Although we are confident that the comet will pass by the Earth, it will still be prudent to attempt to follow Swift-Tuttle for as long as possible after the present perihelion passage, so that an accurate orbit determination, uncontaminated by non-gravitational effects, can be made. From mid-1993 (when the distance to the comet would be 3 AU) to, say, 1998 (when its distance will be 15 AU and it will have an apparent magnitude of 26).
The effects of a collision with the Earth of a comet like this, with a diameter of about 10 kilometres, would be devastating. Such a collision is thought by many to have been the cause of the demise of the dinosaurs. The 'explosion' resulting from the collision would be about 1,000 million times greater than the bomb that destroyed Hiroshima. A huge cloud of dust, thrown into the upper atmosphere, would envelop the globe for many years, and this would cause widespread changes in climate, even to producing an ice-age. The effects on civilisation can only be guessed at, but would be very severe.

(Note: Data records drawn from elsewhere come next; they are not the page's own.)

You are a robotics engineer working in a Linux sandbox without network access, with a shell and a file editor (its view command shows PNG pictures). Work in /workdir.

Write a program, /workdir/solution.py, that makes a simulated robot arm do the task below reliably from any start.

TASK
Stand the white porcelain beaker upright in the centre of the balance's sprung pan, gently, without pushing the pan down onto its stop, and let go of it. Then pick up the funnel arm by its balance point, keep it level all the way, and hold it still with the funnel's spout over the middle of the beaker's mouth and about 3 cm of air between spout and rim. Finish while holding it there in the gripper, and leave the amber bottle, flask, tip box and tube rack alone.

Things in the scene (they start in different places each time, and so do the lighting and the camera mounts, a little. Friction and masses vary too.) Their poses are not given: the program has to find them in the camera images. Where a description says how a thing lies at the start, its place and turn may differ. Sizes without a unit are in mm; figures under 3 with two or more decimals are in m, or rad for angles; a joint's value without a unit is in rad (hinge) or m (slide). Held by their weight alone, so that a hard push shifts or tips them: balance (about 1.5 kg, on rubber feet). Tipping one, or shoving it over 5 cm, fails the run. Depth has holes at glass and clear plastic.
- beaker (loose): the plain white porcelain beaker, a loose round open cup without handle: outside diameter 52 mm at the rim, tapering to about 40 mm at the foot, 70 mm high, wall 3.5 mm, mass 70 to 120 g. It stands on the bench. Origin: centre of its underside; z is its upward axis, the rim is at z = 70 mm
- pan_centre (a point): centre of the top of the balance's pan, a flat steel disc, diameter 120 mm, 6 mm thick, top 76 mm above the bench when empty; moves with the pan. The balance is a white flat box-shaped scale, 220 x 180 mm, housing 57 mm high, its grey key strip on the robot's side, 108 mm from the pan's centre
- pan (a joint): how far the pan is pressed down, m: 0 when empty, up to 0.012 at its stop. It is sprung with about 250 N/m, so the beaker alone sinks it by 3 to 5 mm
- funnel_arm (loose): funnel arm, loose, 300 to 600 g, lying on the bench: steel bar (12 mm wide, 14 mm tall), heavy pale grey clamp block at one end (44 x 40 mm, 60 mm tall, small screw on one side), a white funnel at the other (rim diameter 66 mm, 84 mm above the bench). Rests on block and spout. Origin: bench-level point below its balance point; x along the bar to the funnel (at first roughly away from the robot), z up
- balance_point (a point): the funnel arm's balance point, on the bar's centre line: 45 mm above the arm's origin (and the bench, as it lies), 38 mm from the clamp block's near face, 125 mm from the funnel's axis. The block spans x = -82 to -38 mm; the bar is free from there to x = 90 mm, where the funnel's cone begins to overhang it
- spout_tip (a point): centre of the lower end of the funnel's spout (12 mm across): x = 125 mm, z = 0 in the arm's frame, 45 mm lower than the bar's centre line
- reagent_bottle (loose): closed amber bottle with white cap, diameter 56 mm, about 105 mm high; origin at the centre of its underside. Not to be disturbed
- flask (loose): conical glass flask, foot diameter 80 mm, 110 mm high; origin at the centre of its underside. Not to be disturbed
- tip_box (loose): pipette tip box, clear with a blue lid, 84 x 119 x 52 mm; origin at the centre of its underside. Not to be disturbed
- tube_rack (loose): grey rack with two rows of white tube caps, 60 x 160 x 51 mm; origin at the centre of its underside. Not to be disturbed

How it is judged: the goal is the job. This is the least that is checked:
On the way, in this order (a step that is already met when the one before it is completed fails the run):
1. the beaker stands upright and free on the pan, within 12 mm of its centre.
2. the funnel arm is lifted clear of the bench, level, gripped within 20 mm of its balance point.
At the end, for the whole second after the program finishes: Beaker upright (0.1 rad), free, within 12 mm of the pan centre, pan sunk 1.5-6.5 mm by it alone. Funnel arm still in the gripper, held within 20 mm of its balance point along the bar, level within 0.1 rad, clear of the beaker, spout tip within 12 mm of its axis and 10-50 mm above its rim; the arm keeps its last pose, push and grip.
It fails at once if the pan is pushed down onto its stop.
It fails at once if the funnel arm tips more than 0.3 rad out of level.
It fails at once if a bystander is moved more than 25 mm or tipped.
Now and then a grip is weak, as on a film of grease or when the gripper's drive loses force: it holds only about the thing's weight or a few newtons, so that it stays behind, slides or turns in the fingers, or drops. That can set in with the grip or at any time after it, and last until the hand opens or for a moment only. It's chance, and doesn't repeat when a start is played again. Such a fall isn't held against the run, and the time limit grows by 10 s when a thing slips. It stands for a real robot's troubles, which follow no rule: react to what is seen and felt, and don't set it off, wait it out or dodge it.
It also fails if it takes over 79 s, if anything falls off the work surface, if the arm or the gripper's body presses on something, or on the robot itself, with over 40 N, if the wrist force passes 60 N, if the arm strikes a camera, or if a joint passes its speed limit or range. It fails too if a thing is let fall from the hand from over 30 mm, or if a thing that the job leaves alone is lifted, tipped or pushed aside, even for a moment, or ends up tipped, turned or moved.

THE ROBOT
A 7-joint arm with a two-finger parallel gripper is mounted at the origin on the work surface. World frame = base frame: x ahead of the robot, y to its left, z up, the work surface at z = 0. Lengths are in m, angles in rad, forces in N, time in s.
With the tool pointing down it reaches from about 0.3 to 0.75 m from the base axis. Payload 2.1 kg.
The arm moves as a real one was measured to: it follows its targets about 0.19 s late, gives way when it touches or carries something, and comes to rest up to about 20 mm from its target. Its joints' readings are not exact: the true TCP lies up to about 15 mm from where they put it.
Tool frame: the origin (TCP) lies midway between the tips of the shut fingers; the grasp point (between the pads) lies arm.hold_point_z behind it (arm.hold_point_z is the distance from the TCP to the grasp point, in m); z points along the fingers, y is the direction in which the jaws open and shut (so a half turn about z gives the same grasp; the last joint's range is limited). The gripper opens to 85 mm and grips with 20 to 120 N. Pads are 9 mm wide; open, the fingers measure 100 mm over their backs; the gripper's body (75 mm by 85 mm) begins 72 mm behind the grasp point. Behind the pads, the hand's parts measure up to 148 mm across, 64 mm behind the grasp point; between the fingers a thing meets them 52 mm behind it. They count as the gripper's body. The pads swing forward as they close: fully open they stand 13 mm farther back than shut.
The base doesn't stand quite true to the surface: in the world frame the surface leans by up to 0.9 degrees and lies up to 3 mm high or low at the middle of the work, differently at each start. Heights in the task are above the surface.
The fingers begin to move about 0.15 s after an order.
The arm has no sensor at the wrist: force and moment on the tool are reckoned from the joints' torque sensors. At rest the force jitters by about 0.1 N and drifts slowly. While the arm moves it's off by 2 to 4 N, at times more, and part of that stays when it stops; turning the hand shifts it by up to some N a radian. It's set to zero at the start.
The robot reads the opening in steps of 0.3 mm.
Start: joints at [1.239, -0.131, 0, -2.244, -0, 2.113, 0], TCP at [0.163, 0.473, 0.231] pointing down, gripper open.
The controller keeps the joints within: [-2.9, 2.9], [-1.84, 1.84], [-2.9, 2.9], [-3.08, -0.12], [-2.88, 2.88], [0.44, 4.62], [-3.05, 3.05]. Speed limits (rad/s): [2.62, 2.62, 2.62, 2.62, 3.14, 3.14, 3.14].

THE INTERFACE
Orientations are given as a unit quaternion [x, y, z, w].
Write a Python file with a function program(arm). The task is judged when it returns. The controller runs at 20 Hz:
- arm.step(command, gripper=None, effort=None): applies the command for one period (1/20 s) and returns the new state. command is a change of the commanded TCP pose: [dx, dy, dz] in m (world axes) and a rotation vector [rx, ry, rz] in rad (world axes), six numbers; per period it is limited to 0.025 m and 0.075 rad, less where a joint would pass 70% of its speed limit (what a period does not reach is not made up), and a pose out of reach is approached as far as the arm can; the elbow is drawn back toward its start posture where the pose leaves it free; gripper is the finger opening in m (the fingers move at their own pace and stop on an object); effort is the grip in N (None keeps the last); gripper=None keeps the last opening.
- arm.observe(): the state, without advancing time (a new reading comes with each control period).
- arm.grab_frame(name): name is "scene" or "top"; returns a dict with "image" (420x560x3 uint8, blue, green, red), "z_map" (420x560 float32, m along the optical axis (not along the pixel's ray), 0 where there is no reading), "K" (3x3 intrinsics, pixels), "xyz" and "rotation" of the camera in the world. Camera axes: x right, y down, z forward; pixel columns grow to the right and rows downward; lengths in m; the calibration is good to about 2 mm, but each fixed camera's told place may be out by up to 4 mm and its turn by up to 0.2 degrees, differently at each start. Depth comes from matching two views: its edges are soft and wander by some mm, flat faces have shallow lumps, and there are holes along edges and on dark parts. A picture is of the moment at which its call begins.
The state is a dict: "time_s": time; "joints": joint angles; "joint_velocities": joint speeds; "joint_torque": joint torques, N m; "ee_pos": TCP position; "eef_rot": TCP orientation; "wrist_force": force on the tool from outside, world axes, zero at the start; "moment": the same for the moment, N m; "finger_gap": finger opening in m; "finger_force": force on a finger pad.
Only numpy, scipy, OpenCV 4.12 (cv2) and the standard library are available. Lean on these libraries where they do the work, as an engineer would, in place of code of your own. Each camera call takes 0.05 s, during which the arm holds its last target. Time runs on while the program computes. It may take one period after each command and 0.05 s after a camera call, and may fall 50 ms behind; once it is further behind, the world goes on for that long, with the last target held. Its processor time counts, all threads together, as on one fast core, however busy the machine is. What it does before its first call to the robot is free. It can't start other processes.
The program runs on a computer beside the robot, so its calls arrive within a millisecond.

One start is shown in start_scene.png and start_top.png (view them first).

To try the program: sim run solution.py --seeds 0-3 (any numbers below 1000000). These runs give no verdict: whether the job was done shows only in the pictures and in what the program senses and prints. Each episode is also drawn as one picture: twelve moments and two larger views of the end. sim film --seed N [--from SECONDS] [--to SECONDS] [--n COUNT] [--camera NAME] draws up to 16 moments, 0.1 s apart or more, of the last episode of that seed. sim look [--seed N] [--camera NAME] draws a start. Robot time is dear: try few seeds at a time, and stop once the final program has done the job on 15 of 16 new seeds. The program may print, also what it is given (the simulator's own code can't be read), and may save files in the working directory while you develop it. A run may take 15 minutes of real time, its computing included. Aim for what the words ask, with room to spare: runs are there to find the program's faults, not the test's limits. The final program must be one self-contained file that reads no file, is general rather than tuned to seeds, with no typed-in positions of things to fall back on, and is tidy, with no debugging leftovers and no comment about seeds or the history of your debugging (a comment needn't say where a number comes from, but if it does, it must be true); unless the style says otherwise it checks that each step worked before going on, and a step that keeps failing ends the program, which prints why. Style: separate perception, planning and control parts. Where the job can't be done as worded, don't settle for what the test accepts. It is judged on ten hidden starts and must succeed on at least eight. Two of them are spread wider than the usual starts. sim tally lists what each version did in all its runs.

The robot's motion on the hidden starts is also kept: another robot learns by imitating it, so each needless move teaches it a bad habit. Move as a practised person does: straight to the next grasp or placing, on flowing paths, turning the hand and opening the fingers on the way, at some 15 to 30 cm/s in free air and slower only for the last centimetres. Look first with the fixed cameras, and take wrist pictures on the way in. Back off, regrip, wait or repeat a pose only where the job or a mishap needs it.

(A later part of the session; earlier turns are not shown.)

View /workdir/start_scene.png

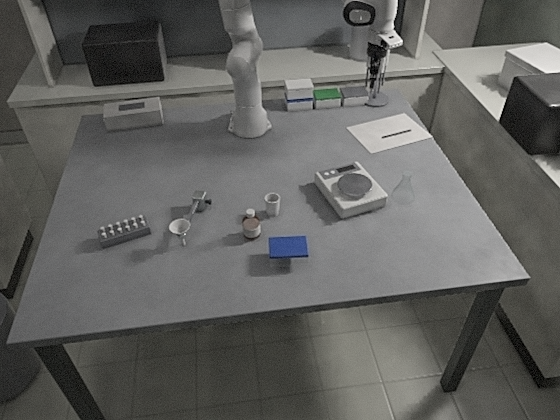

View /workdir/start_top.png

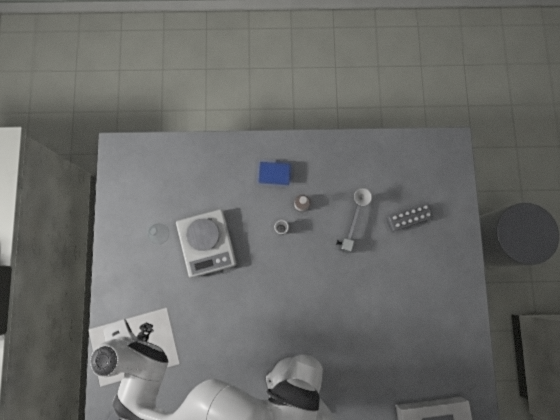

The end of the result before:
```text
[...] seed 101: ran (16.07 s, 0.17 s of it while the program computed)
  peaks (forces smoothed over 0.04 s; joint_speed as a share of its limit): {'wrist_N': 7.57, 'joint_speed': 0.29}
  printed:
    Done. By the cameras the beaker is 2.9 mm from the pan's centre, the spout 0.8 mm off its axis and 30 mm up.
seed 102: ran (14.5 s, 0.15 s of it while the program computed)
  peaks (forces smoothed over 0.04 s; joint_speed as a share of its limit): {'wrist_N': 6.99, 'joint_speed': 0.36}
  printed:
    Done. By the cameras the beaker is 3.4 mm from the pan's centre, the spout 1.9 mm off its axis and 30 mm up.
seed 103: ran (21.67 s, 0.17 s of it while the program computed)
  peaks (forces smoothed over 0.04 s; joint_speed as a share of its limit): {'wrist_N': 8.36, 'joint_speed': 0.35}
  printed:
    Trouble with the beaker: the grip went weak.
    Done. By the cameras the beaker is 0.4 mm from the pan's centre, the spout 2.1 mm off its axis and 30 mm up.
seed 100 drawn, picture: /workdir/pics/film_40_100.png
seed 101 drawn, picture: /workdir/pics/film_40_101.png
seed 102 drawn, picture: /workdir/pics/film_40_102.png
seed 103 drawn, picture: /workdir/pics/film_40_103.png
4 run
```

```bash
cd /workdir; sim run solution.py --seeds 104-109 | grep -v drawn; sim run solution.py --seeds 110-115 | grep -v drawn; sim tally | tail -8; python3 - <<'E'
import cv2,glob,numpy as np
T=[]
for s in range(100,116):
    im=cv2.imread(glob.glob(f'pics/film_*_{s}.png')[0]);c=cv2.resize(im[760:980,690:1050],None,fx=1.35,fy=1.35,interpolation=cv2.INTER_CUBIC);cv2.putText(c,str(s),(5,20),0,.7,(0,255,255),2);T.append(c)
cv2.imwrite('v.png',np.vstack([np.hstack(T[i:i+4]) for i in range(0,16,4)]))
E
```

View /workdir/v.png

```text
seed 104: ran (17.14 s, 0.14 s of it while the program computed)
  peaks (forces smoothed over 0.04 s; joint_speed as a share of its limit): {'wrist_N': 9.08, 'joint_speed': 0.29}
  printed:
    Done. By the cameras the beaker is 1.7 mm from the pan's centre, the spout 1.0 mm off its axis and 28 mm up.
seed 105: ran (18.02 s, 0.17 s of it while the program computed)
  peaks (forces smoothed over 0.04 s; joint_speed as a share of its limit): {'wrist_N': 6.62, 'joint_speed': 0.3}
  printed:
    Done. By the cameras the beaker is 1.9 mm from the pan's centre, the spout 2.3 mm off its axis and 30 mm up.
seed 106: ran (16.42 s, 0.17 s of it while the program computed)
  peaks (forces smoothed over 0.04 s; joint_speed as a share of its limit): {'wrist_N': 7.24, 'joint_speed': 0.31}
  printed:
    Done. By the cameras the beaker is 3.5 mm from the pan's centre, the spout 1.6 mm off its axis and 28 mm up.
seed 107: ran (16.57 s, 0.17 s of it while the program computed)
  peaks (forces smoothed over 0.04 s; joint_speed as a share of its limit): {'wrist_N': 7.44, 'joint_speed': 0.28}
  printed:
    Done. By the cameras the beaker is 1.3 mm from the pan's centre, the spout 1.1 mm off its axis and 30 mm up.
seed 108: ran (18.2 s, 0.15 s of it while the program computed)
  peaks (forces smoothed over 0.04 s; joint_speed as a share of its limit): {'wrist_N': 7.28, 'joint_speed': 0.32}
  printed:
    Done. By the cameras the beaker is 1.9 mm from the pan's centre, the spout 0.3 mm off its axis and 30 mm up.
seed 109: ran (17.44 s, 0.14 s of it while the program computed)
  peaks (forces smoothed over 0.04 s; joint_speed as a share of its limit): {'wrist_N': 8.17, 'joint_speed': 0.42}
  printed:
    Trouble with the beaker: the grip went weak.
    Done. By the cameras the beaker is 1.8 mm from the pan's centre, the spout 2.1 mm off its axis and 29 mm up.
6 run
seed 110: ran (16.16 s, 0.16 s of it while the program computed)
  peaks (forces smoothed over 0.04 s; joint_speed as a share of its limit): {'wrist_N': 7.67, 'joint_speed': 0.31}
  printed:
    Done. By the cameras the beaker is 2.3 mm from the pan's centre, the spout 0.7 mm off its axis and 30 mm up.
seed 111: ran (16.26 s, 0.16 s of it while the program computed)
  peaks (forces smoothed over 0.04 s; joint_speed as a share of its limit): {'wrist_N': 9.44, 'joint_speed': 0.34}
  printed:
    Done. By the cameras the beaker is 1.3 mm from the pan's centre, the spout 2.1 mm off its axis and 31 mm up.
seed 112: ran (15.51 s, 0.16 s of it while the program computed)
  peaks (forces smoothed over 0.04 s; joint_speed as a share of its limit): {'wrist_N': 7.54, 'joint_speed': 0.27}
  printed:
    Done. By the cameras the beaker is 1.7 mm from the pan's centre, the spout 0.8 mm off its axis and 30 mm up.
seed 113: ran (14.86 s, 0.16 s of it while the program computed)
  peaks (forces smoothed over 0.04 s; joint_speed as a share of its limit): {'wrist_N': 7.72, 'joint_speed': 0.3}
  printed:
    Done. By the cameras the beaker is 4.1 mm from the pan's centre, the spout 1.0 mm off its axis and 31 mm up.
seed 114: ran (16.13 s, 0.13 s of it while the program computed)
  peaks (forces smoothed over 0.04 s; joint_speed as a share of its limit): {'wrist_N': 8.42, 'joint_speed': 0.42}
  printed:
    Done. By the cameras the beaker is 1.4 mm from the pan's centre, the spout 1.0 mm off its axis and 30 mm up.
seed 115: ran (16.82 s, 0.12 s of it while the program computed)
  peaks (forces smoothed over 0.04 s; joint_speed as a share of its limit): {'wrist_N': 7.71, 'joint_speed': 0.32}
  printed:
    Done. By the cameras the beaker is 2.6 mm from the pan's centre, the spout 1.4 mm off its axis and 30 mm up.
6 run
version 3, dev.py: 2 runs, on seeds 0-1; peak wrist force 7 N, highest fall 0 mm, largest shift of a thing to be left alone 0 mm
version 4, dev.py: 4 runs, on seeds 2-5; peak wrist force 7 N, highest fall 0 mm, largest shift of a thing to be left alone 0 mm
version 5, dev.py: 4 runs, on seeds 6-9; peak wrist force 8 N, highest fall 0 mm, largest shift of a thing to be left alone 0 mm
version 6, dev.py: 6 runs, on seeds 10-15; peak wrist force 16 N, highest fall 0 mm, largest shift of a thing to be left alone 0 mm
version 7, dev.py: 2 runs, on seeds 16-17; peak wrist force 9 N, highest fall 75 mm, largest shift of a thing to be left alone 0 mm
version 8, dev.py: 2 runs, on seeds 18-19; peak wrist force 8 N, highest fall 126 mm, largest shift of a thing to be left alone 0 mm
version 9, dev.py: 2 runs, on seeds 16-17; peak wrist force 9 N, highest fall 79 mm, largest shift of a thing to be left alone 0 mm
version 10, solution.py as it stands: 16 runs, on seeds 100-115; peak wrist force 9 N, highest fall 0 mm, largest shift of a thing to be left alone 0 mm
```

The chances of such a collision are very difficult to estimate. If we take the known velocity of the comet relative to the Earth, then we can work out that the comet will only collide with the Earth if it is within a three and a half minute time-slot in its orbit. This means, for instance, that an error of only one hour in the timing of the comet will result in it missing the Earth by about 100 thousand kilometres.
If we compare that accuracy with the error of 10 years in this predicted return, we can see how difficult such predictions are!>>